The program is designed for those who have experience working in the field of development, which Mahmood has done in Afghanistan, the Democratic Republic of Congo, India, Nepal, and Pakistan. She’s worked and volunteered with educational, medical, and disaster response organizations.
Mahmood’s interest in peace and conflict resolution stems from a desire to learn about transformative and sustainable peace as a means of addressing the situations she witnessed during her international work.
“Doing development and aid work, I felt like I was always addressing symptoms,” she says. “I’d like to move closer towards addressing the root causes—in all the places I’ve been working, the root has been conflict.”
Mahmood says one of the causes of conflict begins with what she calls the ‘othering’ of people–viewing others as less than human—followed by oppression, exploitation, and injustice. She also identifies unprocessed trauma at the individual, community, national, and global level, as another contributor to conflict.

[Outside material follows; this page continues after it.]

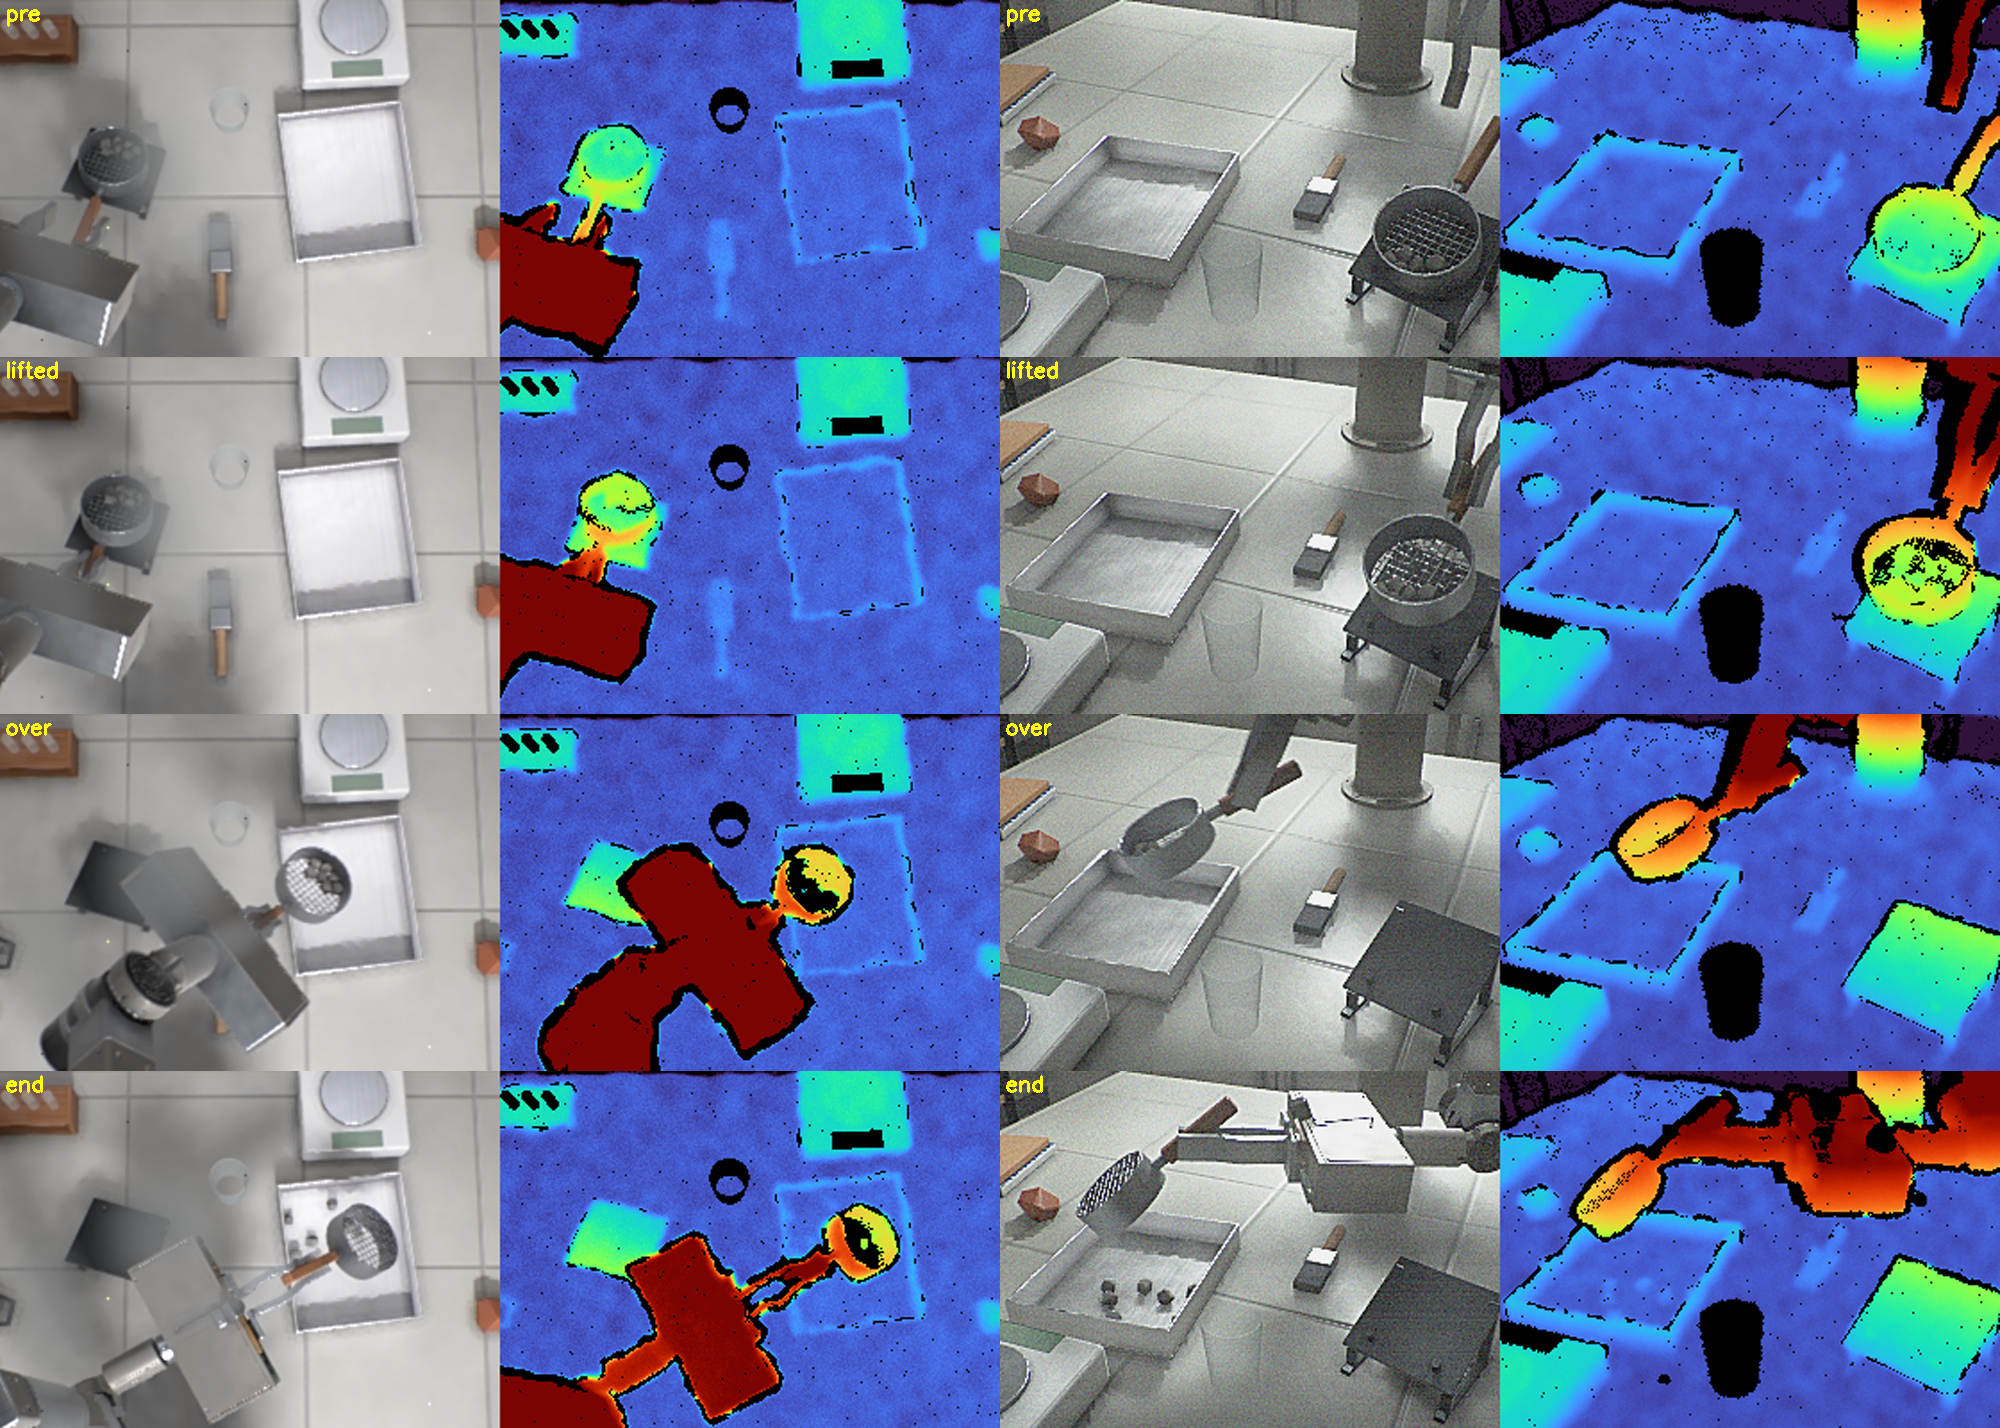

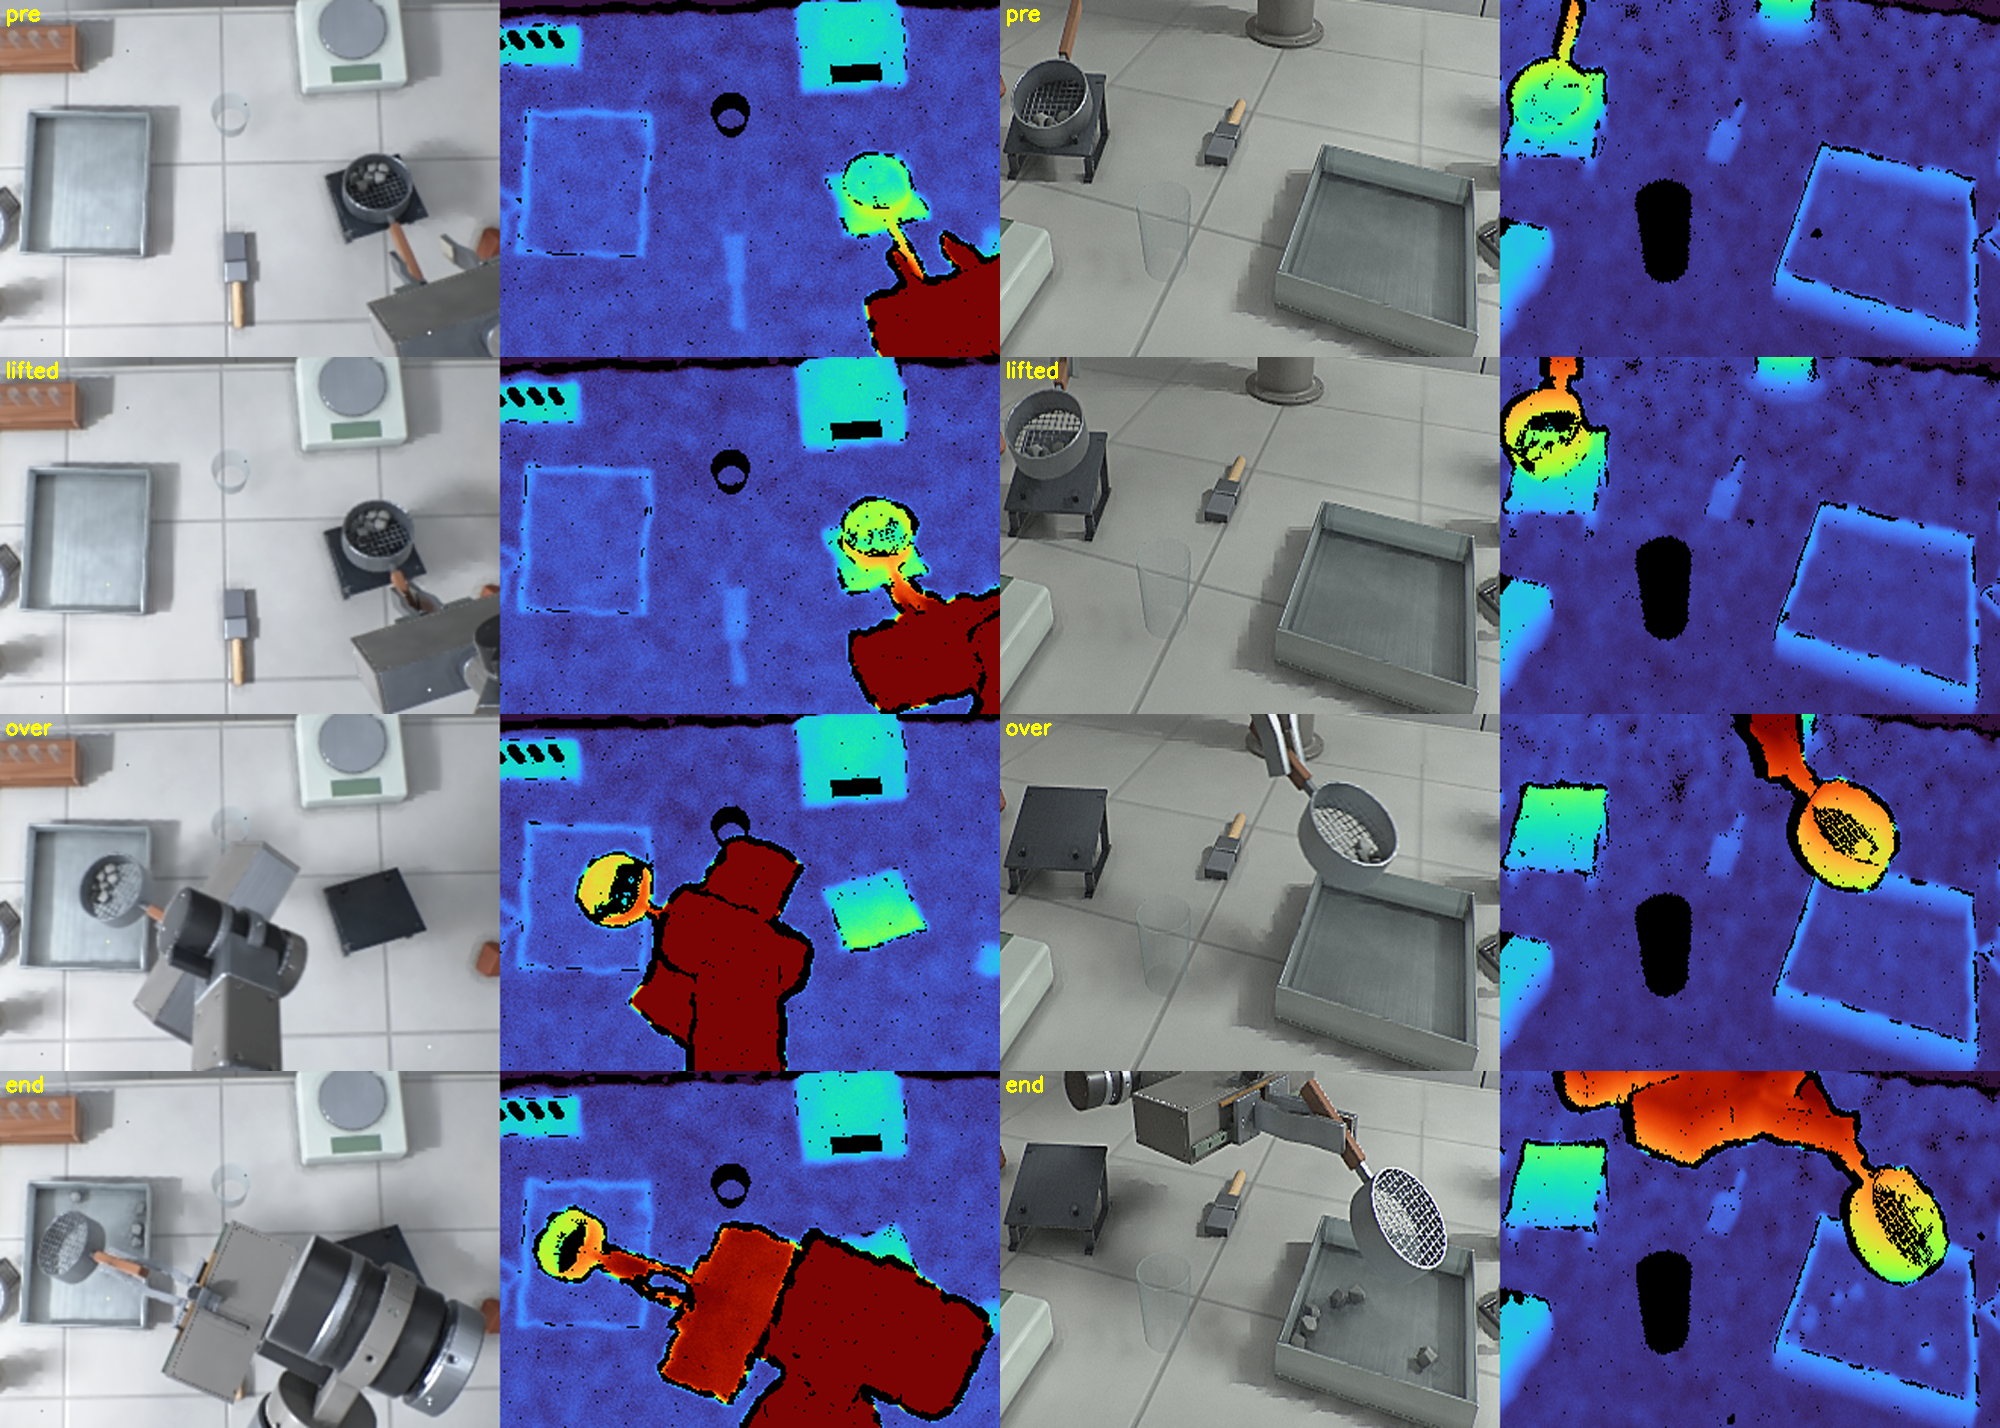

She says that the master’s program will teach her “effective and transformative theories and practices” that she can apply to situations of conflict.
After working in the field for seven years, Mahmood says she needed some time to rebuild. For the past five years, she’s been working in Diversity and Intercultural Services at Red River College, the last several years as manager. While back in Winnipeg, she’s volunteered with various advocacy and development organizations.
Though Mahmood has witnessed firsthand some of the complications and downsides that can be a part of aid work and development work, she still feels it’s important to be engaged.
“We need people who have a critical eye, who are not happy with the way things are,” she says. “It’s important that they get involved because they’re the ones that can be transformative in that process.”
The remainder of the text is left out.